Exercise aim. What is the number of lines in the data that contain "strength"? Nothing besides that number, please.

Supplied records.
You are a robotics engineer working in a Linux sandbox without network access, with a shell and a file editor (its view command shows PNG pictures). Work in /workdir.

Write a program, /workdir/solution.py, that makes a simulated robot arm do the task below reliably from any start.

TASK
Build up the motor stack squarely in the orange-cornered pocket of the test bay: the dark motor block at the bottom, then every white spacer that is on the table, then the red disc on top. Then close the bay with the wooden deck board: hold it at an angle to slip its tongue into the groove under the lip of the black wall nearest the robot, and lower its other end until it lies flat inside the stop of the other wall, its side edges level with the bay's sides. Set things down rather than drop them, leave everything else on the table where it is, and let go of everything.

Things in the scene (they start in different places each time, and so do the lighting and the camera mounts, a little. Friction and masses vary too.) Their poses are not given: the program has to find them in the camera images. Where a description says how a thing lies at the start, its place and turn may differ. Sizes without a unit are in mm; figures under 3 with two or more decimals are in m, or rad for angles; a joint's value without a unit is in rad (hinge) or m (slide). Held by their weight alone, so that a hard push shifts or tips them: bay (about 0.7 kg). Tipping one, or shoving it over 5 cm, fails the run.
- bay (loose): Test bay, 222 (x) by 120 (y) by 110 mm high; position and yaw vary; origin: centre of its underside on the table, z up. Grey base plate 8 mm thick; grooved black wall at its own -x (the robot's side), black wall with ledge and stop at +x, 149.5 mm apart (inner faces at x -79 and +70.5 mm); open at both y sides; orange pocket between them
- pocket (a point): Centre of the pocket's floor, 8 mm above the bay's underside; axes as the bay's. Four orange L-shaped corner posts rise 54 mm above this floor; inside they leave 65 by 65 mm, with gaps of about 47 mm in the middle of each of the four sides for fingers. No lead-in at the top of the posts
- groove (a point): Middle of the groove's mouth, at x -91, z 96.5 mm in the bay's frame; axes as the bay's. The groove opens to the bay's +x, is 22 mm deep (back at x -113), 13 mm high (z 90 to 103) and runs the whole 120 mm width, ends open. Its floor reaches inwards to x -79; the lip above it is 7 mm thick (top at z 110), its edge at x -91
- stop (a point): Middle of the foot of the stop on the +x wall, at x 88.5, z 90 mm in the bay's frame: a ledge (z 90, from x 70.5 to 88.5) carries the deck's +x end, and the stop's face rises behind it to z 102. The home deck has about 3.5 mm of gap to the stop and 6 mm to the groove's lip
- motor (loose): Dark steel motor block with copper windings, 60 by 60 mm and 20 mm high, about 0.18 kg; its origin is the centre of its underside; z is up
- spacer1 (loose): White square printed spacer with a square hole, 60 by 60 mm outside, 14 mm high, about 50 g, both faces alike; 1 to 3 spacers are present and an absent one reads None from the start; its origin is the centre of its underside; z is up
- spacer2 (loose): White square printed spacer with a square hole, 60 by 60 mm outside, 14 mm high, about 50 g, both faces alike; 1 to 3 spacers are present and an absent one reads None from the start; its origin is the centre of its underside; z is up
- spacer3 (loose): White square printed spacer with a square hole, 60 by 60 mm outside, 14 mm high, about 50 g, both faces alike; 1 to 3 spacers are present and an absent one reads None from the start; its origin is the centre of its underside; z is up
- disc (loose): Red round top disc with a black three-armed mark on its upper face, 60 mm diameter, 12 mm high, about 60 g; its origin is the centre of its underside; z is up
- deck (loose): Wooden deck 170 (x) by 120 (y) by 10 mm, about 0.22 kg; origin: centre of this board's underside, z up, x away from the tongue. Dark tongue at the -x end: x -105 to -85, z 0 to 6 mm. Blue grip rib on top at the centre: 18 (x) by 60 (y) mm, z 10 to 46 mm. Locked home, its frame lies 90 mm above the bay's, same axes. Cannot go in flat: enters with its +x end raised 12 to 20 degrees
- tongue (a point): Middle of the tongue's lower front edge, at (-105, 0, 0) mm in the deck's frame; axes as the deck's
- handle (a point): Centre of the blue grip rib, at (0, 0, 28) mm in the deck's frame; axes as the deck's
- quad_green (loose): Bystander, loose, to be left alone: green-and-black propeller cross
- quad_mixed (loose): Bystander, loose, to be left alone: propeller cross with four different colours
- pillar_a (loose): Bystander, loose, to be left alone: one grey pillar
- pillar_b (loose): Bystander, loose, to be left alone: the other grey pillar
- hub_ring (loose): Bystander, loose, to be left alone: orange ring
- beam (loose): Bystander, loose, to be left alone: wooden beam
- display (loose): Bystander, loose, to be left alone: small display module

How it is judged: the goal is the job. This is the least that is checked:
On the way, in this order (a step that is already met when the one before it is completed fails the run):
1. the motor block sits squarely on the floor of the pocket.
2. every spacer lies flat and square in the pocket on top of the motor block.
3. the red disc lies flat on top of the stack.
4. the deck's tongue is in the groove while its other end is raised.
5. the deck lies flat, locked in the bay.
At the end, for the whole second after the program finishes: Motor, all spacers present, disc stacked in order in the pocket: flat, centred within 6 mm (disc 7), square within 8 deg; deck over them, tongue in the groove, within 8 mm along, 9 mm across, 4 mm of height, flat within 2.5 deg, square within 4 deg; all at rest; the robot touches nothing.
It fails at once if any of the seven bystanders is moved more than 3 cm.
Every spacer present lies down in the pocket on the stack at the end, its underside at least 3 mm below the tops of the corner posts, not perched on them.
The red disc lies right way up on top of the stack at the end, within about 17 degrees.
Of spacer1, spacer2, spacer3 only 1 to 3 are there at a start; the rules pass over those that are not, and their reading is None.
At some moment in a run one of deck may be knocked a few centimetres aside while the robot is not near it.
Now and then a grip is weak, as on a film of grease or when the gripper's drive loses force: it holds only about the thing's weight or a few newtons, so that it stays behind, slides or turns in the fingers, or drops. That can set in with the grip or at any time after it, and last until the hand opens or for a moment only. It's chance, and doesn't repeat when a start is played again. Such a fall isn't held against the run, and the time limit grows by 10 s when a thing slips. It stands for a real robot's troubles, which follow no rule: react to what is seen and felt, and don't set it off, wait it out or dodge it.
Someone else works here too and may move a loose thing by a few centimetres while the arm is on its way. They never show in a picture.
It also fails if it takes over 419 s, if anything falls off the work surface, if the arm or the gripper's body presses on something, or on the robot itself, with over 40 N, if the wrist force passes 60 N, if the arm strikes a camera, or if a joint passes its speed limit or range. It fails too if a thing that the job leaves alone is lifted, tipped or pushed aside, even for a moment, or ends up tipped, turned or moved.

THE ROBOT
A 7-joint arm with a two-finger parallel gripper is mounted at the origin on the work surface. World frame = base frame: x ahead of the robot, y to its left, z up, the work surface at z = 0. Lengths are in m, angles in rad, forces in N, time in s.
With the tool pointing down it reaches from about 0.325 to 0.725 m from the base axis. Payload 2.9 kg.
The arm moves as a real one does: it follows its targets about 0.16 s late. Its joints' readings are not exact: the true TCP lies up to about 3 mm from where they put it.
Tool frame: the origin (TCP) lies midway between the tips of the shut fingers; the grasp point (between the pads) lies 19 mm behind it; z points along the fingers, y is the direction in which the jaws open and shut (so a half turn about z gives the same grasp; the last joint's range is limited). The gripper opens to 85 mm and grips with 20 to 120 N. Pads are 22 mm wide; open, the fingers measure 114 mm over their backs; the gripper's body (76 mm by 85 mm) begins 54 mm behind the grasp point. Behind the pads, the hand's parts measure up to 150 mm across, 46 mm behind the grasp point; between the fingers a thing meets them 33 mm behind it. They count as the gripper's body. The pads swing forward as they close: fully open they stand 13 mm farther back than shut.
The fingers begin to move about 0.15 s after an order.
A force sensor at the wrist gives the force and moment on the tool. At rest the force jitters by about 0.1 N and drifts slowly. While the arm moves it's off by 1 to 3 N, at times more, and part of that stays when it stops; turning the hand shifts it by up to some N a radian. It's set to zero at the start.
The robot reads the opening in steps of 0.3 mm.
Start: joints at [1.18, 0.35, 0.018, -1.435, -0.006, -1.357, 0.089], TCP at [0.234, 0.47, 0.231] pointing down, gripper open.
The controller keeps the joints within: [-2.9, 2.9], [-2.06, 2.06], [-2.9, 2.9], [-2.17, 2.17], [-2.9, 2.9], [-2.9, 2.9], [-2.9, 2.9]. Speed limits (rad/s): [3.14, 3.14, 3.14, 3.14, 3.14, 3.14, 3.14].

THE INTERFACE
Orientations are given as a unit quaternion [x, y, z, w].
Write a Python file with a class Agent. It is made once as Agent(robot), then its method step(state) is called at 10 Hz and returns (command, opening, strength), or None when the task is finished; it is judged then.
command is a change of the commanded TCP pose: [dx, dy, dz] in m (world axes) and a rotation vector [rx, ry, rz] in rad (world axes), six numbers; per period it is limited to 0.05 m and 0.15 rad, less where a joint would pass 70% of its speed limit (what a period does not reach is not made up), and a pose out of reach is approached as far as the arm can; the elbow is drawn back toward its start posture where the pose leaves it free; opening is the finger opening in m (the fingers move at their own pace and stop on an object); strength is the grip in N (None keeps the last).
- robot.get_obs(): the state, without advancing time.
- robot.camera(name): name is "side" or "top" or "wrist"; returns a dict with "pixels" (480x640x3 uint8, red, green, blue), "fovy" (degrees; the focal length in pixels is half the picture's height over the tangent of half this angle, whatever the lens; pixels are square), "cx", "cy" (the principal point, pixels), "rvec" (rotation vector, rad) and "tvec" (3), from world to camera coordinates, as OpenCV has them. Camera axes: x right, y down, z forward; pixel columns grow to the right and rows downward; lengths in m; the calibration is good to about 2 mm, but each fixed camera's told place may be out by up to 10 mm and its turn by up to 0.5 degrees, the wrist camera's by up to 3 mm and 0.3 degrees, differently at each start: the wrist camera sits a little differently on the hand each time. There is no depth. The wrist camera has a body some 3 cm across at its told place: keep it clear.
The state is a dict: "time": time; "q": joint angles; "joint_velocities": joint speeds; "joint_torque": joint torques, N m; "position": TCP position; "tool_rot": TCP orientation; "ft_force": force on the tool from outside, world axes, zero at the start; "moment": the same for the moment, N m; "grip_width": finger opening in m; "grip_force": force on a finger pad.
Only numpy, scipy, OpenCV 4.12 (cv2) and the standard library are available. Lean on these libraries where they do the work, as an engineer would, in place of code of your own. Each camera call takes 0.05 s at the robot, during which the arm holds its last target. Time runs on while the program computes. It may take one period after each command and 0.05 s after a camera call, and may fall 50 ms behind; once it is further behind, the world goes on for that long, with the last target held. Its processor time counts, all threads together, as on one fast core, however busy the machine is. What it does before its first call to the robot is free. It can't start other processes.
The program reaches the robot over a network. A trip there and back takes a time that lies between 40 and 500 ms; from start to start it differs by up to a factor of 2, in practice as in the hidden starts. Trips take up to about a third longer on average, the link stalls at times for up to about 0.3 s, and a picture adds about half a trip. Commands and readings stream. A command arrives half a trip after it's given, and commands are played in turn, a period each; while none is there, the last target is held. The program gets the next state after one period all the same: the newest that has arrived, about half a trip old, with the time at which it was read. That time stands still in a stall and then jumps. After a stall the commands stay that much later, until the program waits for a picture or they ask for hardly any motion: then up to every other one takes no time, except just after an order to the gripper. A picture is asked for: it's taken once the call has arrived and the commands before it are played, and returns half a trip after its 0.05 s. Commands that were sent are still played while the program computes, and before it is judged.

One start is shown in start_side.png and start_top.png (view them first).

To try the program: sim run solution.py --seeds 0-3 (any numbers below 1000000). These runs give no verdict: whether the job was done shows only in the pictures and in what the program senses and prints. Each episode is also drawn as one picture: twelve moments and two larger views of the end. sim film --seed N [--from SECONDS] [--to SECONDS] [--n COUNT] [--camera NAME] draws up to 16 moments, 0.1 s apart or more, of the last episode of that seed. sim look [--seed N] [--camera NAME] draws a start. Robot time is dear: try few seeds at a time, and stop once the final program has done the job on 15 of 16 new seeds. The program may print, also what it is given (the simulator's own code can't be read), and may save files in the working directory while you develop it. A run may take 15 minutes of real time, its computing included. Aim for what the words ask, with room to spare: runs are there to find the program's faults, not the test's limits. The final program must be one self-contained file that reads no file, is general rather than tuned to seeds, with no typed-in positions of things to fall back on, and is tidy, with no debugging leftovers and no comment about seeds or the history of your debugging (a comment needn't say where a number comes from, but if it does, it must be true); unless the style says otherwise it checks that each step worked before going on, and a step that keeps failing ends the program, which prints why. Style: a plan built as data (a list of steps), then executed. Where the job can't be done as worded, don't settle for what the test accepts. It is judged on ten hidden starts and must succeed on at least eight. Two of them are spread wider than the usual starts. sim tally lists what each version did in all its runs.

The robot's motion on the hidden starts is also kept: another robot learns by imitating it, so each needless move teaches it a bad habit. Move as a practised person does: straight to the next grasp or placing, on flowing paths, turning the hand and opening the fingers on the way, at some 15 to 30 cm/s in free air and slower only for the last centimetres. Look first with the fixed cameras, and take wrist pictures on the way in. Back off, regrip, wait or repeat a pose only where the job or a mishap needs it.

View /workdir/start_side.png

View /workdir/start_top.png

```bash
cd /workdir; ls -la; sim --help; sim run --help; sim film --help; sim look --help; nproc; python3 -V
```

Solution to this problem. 2